Trois questions à Frédéric Tiberghien, président de Finansol

Finansol regroupe les acteurs de la finance solidaire. A l’occasion de la semaine de l’épargne solidaire, du 4 au 11 novembre, nous avons interviewé son président sur l’utilité de cette épargne pour les associations et son potentiel de développement.

 

Dans un contexte d’augmentation de la collecte de l’épargne solidaire, y a-t-il réellement un moyen de changer d’échelle et de compter cette épargne comme une force de construction des entreprises de l’économie sociale et solidaire ?

On constate actuellement une forte dynamique de l’épargne solidaire, dont le montant s’élève à 5 milliards d’euros. Il y a des acteurs dans l’économie sociale et solidaire qui ont beaucoup grandi et atteint une taille significative, par exemple, Habitat et humanisme qui lève plusieurs millions d’euros tous les ans, Terre de liens qui achète chaque année des terres agricoles pour plusieurs millions d’euros après avoir fait appel public à l’épargne. L’épargne solidaire représente actuellement 0,2 % de l’épargne des ménages. Pour donner plus d’ampleur à ce mouvement, sous la présidence de mon prédécesseur, l’association Finansol s’est fixée comme objectif, d’ici une quinzaine d’années, d’arriver à 1 %, de cette épargne, ce qui veut dire passer à environ 35 milliards d’euros. Pour ce faire, nous soutenons la thèse qu’il faudrait introduire des compartiments solidaires dans de nombreux produits, tout d’abord, dans l’assurance-vie, à l’instar de ce qui existe déjà dans l’épargne salariale où l’épargnant a le choix d’orienter son argent dans ce type de compartiment. Rappelons que le stock d’épargne de l’assurance vie, c’est 1 500 milliards d’euros, ce qui représente un potentiel considérable. 

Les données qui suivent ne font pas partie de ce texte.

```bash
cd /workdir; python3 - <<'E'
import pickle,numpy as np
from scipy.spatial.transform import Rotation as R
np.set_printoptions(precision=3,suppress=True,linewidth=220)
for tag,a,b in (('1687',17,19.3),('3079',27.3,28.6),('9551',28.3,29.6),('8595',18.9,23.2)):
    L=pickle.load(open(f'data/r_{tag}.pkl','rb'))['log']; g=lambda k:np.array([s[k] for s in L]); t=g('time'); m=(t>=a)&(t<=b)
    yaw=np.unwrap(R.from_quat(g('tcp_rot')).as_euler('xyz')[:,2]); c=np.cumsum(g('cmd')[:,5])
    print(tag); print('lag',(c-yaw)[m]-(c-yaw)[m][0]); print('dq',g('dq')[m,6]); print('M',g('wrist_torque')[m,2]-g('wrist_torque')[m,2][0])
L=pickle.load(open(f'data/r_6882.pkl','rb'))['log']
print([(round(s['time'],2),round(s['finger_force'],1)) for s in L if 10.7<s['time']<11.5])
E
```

Nous tenons le même raisonnement pour l’épargne réglementée, je pense à tous les livrets, le livret A, le livret développement durable, etc. Il serait judicieux de commencer d’abord par mettre un volet solidaire dans le livret développement durable qui est déjà fléché sur des emplois d’activités proches de l’ESS. Voilà les grandes lignes sur lesquelles nous agissons prioritairement et ce dans un contexte porteur avec la préparation de la loi sur l’économie sociale et solidaire, et l’on sait le gouvernement très favorable aux investissements dans le secteur.
 
Quels sont les outils qui peuvent particulièrement soutenir les associations ? 
 
Nous sommes dans une période intéressante où la typologie des moyens accessibles à l’ESS est en train de se renouveler. Par exemple il a y eu avec le programme d’investissement d’avenir (PIA) surtout des prêts participatifs, on peut imaginer qu’il y ait d’autres possibilités. Comme les banques prêtent moins aux PME et PMI, le gouvernement veut développer des fonds de prêts par les compagnies d’assurance ; des assureurs ont déjà émis des montants importants, je considère qu’il n’y a pas de raison que certains gros émetteurs de l’ESS ne puissent pas figurer dans ces fonds de prêts. La banque publique d’investissement (BPI) qui se met en place dispose d’une enveloppe de 500 millions destinés à l’ESS. Ce qui va se traduire, entre autres, par des prêts participatifs. Je pense aussi au crowdfunding (le financement participatif, ndlr), dont la collecte est importante et rapide, qui peut financer des petits projets. Il ne faut pas en attendre de solutions miracles, mais ce qui est intéressant dans le crowdfunding est qu’il permet à des projets, notamment associatifs, qui n’auraient pas pu être financés de bénéficier surtout de dons et de prêts, et il touche également un public large. J’ai toujours pensé que la part du don pour financer les associations pouvait croître. Le crowdfunding fait partie des nouveaux outils. Nous sommes dans une période d’accélération, il faut positionner cette panoplie d’instruments de manière complémentaire pour le financement de l’ESS. 
 
Comment les entreprises de l’économie sociale, qui disposent de capacités de placements peuvent-elles être parties prenantes de la finance solidaire ?
 
Les financements solidaires que nous voulons promouvoir, ce sont des placements longs, c’est l’économie réelle. Il faut que l’épargnant accepte de mobiliser ses fonds au moins pendant cinq ans avec une faible rémunération. Proposer de collecter de l’épargne à court terme, je ne suis pas certain que ce soit une bonne piste. Je préfère dire à ceux dans l’économie sociale qui ont de l’argent disponible, investissez-le vous-mêmes dans des projets innovants, prenez des risques, encouragez des entrepreneurs, développez des services, etc., plutôt que d’avoir des placements à court terme.